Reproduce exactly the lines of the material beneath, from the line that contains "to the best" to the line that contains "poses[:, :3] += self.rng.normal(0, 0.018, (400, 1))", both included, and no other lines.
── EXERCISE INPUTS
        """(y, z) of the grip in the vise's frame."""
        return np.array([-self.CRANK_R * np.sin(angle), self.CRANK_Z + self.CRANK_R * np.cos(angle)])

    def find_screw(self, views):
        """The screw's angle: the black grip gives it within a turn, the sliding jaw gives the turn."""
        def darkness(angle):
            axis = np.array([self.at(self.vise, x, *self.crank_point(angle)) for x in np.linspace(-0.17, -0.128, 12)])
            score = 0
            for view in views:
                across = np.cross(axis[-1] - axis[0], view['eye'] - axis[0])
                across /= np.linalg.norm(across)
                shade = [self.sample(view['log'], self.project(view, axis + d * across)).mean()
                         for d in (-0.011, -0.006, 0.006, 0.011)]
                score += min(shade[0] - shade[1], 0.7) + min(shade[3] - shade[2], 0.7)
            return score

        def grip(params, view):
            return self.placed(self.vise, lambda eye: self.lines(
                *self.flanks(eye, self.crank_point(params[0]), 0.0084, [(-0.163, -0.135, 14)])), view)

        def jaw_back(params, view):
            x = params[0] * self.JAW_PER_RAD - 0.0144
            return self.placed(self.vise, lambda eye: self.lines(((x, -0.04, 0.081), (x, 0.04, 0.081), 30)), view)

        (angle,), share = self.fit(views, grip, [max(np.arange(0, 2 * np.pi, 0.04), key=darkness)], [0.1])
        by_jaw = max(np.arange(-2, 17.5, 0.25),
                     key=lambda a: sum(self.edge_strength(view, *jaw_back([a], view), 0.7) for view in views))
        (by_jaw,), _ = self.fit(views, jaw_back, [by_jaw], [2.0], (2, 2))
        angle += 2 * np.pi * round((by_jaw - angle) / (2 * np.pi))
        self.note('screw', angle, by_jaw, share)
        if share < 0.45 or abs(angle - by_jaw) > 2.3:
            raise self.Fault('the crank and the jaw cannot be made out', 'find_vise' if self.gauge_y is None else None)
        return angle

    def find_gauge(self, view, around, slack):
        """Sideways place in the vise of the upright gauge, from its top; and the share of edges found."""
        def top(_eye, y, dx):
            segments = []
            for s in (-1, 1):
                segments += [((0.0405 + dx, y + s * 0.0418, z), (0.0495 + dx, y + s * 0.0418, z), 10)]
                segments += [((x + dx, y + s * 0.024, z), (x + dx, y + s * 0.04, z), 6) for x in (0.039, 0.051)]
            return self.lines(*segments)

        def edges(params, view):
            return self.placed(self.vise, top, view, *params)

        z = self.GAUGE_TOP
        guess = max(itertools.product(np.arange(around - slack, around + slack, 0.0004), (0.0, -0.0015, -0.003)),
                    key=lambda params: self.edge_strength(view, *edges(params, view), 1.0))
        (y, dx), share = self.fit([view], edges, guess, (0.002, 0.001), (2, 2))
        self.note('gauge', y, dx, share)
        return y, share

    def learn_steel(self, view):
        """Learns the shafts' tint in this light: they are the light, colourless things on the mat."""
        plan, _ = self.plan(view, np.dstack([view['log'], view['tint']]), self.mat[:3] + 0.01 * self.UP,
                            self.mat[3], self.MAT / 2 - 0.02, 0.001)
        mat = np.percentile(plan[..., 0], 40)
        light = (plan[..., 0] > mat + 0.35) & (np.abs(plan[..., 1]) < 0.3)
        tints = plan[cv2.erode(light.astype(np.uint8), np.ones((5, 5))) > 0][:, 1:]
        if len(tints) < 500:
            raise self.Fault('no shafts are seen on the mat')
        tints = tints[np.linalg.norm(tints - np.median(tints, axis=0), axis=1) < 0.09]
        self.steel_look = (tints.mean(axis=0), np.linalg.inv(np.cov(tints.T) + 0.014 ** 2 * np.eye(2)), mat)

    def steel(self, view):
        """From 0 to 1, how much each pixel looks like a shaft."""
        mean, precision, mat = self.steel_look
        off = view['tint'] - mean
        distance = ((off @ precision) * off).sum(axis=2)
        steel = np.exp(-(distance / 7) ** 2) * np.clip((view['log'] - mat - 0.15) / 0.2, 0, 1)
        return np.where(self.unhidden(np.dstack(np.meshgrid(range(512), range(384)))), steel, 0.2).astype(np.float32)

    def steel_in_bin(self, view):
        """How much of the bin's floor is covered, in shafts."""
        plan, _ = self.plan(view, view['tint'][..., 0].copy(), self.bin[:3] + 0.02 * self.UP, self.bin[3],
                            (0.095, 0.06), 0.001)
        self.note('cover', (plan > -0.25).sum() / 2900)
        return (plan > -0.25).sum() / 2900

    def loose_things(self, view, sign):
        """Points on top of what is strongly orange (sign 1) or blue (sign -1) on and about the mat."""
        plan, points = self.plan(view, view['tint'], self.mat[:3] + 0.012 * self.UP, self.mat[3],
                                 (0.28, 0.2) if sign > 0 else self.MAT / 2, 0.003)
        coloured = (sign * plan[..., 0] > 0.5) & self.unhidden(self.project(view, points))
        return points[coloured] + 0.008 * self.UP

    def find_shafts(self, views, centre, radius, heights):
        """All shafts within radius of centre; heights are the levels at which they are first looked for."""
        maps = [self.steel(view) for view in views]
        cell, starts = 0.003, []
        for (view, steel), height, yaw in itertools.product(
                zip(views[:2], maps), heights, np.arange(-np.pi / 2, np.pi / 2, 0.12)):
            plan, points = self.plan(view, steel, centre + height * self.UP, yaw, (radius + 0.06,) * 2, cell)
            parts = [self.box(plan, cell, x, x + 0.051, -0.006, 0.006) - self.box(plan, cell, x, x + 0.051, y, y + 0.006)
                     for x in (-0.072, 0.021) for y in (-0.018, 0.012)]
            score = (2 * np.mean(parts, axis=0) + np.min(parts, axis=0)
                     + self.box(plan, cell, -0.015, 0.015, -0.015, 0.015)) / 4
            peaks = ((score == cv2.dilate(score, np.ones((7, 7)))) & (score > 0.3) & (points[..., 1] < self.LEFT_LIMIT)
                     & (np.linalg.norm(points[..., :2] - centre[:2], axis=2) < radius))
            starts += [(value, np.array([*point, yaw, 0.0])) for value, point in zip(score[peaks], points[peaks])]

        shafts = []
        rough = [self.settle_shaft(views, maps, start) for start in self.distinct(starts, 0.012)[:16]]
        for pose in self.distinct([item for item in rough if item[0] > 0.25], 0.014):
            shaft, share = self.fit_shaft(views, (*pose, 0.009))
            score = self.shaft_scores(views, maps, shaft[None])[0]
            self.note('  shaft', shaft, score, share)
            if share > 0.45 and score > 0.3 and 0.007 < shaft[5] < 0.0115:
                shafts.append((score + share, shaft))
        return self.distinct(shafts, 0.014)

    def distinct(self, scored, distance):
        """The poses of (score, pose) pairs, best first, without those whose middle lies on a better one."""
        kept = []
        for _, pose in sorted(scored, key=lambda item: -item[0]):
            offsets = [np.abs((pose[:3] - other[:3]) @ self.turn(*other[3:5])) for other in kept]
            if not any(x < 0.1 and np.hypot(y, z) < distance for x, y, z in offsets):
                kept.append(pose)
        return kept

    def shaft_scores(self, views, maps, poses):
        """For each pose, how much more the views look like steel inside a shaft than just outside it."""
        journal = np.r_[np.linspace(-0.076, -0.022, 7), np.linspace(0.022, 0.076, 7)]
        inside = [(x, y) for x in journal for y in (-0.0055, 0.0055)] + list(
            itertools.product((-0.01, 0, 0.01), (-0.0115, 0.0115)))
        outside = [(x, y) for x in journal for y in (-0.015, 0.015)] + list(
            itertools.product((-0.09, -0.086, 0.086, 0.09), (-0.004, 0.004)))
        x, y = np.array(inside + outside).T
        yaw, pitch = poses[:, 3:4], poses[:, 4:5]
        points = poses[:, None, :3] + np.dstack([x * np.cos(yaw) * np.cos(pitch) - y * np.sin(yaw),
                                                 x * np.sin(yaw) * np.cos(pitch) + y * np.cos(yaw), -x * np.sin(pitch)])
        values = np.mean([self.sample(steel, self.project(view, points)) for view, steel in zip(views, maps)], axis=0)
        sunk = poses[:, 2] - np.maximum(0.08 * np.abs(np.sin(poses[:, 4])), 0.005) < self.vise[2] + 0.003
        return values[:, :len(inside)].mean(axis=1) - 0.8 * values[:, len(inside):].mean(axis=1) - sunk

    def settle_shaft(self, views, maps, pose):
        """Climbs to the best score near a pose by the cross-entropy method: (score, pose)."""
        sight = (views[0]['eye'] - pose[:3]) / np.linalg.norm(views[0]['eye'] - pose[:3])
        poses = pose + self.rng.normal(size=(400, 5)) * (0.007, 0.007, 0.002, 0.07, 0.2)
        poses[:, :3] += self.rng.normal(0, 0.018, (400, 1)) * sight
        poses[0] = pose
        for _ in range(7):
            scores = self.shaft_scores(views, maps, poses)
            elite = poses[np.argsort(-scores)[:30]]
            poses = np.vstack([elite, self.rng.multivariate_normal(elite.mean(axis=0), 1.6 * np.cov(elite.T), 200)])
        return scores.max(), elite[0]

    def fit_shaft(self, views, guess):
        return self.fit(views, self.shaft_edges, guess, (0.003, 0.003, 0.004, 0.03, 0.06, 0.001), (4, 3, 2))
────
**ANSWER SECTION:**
        """Climbs to the best score near a pose by the cross-entropy method: (score, pose)."""
        sight = (views[0]['eye'] - pose[:3]) / np.linalg.norm(views[0]['eye'] - pose[:3])
        poses = pose + self.rng.normal(size=(400, 5)) * (0.007, 0.007, 0.002, 0.07, 0.2)
        poses[:, :3] += self.rng.normal(0, 0.018, (400, 1)) * sight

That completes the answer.